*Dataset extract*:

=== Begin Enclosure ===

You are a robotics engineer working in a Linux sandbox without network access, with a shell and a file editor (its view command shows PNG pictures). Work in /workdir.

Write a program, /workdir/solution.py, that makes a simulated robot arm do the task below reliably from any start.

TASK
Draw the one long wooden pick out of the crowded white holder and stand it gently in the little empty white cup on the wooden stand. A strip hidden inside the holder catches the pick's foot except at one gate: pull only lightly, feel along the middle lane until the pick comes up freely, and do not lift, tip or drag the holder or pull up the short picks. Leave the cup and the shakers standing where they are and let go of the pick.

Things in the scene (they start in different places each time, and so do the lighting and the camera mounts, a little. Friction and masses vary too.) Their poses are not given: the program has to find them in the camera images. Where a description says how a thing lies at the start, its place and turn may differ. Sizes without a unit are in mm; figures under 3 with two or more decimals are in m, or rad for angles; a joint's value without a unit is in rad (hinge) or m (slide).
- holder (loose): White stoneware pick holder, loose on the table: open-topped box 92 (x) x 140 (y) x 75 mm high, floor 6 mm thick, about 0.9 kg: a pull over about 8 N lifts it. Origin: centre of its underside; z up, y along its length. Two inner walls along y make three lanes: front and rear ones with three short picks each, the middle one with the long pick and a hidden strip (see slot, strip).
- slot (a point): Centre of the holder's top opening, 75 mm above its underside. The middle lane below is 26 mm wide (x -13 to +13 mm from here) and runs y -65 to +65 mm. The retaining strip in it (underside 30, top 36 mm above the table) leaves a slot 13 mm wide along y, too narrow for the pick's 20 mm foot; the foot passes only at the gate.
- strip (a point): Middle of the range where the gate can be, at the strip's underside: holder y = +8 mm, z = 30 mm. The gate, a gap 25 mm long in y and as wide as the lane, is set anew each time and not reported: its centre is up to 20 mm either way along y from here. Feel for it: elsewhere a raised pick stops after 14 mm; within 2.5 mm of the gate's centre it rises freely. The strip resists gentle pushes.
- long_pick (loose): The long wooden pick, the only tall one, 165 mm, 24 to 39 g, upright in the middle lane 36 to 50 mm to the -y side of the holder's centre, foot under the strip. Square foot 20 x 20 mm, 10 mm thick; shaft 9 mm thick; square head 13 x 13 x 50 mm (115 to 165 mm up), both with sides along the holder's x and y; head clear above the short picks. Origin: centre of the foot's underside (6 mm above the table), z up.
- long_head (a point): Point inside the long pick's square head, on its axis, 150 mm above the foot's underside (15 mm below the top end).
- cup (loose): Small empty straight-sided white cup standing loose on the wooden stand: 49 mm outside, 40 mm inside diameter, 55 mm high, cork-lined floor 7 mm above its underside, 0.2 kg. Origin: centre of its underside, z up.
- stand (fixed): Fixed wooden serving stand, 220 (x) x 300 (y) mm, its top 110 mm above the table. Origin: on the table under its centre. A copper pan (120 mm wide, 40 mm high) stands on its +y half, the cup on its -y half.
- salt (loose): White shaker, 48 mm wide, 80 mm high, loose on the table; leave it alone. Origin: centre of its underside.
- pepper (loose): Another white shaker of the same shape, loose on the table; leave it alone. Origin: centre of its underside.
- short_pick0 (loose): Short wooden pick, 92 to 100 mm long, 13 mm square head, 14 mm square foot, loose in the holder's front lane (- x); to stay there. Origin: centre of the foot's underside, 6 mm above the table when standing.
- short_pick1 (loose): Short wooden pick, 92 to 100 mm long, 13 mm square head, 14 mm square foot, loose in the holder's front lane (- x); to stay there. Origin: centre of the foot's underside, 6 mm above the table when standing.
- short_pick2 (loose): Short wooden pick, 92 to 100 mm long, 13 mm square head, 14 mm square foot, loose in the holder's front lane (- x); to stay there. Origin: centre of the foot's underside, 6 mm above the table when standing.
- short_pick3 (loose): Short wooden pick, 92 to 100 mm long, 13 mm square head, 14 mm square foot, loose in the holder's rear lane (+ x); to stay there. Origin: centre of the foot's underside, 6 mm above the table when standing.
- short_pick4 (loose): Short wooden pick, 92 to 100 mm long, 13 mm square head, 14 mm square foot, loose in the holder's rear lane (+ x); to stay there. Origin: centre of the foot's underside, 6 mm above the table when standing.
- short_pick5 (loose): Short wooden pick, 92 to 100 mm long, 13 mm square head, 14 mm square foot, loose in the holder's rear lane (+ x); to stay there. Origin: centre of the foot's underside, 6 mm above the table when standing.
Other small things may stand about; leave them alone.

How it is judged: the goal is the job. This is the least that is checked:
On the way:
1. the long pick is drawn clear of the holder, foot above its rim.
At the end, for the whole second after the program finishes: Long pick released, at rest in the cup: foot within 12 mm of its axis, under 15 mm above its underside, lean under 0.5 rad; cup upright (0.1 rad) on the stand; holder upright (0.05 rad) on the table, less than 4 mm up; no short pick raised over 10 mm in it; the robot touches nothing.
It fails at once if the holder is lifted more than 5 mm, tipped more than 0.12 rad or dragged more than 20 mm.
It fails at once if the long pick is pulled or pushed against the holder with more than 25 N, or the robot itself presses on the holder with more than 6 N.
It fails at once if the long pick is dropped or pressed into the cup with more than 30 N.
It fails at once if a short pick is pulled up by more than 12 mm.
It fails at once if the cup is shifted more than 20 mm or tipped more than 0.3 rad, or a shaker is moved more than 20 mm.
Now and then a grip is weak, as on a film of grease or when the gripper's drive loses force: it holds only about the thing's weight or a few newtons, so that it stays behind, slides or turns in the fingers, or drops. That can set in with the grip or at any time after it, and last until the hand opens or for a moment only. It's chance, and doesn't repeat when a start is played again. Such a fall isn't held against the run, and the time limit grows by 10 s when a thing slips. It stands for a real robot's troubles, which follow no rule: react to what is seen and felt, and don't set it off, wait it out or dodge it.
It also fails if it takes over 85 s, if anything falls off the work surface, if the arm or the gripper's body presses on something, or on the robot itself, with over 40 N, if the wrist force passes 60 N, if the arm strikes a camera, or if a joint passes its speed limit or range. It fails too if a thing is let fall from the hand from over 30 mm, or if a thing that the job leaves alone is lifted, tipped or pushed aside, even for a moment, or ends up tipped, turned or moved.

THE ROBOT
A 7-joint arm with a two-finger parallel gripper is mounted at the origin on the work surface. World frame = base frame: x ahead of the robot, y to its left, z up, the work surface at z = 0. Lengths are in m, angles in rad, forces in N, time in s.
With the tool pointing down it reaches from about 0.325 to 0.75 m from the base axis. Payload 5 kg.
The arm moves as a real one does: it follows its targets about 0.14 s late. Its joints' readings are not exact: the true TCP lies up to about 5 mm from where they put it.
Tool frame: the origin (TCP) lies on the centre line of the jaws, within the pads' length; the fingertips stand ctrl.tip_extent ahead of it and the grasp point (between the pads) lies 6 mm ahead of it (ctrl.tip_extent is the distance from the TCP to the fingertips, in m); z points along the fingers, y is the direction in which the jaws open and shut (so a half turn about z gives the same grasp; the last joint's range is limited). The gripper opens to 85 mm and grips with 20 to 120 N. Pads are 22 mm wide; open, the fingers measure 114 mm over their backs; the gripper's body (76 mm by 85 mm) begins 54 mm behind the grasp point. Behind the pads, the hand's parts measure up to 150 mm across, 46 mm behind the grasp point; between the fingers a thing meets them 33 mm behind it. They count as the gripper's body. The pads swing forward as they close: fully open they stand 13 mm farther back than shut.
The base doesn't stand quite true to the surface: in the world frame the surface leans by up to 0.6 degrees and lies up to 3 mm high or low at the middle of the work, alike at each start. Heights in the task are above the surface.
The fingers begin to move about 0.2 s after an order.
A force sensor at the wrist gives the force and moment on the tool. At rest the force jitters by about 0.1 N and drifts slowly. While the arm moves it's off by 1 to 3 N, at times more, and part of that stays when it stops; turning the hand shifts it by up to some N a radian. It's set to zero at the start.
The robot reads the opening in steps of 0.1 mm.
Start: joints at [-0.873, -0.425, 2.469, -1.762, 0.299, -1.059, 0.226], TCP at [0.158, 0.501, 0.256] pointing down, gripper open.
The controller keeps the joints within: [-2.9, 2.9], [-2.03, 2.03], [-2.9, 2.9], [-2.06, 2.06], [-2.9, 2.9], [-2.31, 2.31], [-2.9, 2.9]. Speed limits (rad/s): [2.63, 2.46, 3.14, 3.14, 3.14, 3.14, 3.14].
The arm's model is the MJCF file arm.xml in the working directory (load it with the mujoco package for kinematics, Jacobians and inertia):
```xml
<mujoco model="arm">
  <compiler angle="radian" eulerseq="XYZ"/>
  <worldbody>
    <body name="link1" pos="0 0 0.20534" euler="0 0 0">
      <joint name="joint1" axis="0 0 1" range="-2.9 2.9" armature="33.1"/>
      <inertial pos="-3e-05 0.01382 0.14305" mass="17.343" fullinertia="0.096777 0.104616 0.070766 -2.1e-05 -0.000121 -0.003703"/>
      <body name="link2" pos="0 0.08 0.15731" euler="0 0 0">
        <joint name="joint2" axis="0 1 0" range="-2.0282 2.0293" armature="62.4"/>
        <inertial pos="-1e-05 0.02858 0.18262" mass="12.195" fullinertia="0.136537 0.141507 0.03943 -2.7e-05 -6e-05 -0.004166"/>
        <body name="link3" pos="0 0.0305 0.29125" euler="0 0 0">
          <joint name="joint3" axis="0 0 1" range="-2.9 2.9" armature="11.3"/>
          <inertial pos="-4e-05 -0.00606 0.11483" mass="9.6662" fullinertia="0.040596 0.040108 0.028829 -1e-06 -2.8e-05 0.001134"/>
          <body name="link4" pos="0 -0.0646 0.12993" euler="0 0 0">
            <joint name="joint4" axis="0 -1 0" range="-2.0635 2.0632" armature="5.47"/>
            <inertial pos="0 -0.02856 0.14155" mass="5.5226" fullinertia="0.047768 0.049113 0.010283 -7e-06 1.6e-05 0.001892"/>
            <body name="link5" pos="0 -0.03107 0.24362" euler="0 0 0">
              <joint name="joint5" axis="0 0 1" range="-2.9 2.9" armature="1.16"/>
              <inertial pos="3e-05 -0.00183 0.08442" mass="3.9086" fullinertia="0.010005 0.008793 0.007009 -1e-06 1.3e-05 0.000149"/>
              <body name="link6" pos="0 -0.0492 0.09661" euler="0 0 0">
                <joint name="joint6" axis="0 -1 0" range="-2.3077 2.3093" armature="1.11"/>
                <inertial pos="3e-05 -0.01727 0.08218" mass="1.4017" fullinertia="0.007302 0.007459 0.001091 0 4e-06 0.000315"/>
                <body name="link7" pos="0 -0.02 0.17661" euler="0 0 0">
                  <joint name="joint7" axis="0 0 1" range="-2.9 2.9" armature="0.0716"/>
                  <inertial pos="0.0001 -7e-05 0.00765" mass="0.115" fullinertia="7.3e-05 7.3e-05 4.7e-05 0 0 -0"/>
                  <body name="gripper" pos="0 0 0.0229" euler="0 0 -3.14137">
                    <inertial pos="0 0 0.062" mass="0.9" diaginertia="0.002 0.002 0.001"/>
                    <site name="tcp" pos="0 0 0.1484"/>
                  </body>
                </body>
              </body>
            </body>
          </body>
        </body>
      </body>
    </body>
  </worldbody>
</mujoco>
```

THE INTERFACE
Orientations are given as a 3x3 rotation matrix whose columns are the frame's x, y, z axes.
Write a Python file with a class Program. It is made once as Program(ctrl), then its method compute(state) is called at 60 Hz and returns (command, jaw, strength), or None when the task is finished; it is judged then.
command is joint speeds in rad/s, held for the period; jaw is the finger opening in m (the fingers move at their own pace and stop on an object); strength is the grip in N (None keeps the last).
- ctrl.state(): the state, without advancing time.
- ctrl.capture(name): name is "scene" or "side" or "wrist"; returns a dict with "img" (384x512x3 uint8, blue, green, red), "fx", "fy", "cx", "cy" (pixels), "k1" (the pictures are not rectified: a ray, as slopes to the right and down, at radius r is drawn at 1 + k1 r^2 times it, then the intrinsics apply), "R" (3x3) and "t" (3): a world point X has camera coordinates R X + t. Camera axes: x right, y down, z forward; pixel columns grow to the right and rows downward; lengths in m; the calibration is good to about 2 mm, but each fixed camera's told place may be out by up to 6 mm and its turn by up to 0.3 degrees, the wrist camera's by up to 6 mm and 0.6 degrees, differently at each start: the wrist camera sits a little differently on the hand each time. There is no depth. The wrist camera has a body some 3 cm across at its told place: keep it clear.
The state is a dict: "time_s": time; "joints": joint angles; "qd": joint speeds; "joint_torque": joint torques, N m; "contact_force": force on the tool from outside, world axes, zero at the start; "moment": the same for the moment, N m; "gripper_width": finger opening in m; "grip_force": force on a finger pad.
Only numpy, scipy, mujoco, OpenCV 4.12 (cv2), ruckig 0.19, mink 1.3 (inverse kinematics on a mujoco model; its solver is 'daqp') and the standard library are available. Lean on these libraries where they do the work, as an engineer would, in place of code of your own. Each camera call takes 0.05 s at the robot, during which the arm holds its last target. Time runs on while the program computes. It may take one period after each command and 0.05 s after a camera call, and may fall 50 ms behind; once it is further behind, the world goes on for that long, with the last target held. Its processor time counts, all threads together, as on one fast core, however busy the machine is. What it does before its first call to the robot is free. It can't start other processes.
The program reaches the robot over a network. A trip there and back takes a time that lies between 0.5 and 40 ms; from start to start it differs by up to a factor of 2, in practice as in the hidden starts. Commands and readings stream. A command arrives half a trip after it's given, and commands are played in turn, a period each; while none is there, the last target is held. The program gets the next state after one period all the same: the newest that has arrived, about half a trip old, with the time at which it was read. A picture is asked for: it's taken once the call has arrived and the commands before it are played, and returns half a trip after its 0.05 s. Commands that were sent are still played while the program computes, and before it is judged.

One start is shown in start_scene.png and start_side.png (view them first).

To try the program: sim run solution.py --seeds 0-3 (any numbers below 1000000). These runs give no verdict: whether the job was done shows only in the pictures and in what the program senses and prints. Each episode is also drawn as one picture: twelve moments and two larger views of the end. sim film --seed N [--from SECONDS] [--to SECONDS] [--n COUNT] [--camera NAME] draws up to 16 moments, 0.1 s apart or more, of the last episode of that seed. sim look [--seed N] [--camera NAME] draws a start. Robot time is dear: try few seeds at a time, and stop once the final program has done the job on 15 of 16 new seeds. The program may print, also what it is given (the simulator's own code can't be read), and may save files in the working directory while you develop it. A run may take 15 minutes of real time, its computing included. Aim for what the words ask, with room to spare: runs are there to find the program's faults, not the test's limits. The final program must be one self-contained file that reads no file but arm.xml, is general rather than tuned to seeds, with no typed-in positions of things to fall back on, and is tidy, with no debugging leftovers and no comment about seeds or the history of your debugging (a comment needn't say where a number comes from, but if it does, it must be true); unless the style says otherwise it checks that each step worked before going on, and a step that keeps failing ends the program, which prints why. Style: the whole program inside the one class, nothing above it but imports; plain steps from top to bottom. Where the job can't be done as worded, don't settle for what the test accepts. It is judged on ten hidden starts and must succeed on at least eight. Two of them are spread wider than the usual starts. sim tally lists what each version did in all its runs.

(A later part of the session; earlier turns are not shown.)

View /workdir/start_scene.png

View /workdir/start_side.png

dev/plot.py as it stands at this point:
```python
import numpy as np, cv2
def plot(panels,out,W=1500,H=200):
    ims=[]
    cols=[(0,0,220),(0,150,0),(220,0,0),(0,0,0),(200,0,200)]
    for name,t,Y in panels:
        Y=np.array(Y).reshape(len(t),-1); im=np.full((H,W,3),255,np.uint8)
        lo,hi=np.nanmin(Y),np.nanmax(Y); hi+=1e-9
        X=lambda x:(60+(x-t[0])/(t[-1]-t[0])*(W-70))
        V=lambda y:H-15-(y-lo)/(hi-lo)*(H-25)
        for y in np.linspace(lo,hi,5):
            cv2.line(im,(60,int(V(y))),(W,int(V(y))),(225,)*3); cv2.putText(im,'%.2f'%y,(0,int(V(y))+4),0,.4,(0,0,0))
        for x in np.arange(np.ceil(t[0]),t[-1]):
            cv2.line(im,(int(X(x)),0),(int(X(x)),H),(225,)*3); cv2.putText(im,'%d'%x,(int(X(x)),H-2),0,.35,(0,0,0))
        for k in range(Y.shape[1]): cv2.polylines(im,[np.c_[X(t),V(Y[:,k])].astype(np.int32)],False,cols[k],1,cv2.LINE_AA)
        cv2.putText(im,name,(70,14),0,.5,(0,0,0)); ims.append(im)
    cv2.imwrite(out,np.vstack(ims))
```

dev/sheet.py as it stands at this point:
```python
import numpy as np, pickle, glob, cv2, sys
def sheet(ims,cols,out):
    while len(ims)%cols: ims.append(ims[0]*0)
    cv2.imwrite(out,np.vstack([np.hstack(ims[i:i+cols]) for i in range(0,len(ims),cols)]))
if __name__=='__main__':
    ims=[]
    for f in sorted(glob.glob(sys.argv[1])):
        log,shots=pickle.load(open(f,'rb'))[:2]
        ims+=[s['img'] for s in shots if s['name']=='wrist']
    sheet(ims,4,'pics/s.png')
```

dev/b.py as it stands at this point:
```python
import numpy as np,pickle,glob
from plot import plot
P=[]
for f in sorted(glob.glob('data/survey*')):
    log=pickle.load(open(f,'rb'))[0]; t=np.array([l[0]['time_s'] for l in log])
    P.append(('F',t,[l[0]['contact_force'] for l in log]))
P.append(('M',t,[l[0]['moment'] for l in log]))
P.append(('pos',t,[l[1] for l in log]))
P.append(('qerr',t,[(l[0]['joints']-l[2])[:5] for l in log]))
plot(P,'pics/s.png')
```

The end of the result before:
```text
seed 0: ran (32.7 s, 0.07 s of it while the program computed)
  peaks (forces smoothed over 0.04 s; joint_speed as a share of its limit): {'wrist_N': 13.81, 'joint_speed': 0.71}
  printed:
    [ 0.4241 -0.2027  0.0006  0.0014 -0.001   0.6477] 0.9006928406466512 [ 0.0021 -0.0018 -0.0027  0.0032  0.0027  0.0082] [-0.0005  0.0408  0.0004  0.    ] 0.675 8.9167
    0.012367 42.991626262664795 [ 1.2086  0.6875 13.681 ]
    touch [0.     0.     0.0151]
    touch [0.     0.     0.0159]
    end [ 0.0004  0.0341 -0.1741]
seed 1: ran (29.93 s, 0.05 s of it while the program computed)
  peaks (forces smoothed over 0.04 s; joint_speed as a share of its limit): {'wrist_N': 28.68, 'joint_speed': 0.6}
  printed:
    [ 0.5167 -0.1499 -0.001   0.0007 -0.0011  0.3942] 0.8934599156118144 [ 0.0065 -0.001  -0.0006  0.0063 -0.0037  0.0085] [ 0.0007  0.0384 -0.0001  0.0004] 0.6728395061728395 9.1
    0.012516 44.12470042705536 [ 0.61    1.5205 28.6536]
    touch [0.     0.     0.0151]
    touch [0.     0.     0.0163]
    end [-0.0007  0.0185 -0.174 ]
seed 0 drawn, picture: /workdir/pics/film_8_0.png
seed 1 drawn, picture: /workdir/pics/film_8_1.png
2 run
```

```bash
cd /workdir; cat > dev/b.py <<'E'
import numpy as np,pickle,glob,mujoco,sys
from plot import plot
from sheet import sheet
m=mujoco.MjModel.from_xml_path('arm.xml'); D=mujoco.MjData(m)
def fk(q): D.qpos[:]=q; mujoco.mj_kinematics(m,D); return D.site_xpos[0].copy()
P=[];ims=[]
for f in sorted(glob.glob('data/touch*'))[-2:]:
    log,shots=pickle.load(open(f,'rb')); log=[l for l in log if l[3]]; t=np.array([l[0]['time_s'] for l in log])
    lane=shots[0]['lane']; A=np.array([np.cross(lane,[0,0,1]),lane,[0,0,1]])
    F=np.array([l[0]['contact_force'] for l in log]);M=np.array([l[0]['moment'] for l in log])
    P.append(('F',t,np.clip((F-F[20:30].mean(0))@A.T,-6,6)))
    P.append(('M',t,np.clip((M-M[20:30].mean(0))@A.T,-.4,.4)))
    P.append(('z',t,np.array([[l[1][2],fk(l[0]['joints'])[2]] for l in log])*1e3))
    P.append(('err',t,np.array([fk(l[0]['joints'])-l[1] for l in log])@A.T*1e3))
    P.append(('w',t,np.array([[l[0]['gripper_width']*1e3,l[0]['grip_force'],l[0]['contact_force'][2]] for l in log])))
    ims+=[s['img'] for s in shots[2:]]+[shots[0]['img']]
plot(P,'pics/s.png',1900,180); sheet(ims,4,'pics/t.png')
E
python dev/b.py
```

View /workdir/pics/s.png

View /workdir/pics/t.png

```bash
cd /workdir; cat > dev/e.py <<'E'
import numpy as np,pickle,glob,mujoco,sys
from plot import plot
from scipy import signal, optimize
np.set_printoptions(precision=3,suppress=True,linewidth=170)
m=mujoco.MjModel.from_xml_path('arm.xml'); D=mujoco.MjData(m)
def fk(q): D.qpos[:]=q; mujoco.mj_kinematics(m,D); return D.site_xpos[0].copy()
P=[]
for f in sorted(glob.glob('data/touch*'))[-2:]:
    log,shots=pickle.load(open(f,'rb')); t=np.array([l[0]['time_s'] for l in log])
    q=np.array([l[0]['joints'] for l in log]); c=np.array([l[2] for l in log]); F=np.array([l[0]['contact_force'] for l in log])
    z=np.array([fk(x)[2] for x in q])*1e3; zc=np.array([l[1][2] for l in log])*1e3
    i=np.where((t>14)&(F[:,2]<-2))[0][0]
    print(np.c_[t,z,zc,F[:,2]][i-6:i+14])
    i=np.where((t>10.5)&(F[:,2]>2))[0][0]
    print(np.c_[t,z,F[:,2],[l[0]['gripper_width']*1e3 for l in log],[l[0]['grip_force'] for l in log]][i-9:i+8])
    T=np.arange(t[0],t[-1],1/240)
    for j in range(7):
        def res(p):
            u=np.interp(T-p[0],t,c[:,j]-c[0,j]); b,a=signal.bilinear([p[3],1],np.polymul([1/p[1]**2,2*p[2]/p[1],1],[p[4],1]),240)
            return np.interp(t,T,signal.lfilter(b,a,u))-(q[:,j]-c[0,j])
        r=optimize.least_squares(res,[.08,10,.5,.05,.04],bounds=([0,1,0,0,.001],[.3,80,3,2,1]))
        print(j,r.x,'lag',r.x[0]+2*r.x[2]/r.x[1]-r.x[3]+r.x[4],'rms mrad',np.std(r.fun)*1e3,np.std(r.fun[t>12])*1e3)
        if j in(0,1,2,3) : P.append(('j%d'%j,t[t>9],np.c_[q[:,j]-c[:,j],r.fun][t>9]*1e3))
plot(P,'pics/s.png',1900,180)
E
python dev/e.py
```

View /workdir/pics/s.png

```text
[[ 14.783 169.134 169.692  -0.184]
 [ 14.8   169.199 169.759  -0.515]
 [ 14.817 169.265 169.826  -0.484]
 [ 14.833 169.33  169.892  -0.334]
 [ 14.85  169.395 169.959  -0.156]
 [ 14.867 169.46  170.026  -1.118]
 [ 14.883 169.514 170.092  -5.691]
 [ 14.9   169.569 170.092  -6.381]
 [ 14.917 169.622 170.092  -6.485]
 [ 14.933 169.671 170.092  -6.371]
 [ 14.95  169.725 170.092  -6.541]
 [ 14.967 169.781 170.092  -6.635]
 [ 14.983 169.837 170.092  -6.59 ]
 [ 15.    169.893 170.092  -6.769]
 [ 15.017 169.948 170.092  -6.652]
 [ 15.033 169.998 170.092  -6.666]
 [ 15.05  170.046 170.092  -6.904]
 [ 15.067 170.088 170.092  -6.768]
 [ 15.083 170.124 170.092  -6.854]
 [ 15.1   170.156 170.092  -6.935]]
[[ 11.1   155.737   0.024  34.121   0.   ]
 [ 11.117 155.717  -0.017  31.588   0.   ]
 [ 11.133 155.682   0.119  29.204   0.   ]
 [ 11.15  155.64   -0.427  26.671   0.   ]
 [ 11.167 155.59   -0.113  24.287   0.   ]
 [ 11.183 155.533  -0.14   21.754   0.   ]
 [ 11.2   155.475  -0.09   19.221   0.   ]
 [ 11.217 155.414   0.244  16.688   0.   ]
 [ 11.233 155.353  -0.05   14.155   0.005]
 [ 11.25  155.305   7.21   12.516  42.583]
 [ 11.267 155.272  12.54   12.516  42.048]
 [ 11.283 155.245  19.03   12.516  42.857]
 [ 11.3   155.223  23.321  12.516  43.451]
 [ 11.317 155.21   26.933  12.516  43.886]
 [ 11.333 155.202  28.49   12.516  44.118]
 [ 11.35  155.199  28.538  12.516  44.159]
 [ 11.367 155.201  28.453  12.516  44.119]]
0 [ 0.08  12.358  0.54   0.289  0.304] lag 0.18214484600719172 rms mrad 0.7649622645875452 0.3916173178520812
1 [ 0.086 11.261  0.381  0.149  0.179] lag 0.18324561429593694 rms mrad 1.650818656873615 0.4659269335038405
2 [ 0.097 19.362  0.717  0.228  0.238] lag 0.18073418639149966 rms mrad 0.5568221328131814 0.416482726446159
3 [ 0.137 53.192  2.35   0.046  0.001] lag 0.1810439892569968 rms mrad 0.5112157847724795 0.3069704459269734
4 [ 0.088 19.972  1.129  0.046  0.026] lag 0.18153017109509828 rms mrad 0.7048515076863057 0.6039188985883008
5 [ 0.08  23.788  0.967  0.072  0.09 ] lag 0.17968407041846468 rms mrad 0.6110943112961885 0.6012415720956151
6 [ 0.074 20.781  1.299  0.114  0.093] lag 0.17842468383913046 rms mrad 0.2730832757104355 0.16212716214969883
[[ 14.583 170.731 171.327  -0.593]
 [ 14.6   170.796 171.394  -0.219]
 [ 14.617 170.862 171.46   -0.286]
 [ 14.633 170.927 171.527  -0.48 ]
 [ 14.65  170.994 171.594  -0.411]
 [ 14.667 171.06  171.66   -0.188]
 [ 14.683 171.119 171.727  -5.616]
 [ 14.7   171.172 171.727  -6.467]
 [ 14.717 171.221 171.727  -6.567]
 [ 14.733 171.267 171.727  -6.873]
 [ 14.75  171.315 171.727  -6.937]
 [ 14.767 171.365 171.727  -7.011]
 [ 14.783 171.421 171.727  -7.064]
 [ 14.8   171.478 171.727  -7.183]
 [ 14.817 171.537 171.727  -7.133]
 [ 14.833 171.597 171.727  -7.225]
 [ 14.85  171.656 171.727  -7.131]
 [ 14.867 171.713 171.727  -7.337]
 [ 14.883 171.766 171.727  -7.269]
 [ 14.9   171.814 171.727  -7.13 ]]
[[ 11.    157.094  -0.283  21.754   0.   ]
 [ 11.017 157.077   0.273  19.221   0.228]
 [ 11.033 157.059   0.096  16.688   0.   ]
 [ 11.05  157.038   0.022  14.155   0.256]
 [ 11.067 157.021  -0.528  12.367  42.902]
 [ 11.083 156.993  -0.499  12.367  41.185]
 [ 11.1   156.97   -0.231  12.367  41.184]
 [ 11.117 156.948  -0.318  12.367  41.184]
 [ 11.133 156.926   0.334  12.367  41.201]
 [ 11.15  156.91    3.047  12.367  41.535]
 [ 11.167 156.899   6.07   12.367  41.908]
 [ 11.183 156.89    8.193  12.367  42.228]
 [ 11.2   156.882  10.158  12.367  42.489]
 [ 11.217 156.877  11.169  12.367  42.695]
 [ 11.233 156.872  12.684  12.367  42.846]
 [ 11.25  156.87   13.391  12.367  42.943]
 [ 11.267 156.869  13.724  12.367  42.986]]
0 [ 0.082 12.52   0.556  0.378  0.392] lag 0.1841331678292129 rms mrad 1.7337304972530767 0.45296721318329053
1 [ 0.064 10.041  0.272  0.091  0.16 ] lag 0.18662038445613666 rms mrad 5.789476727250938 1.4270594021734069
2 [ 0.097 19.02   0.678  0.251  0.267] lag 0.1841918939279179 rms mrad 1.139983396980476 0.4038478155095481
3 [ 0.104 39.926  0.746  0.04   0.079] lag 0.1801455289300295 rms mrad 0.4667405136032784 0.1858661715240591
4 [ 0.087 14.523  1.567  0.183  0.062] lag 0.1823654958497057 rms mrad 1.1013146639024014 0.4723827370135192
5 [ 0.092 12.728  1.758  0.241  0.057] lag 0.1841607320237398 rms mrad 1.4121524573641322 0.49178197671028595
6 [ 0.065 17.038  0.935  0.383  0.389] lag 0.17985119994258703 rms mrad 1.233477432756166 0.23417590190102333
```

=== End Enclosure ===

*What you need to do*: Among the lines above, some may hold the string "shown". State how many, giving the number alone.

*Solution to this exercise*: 2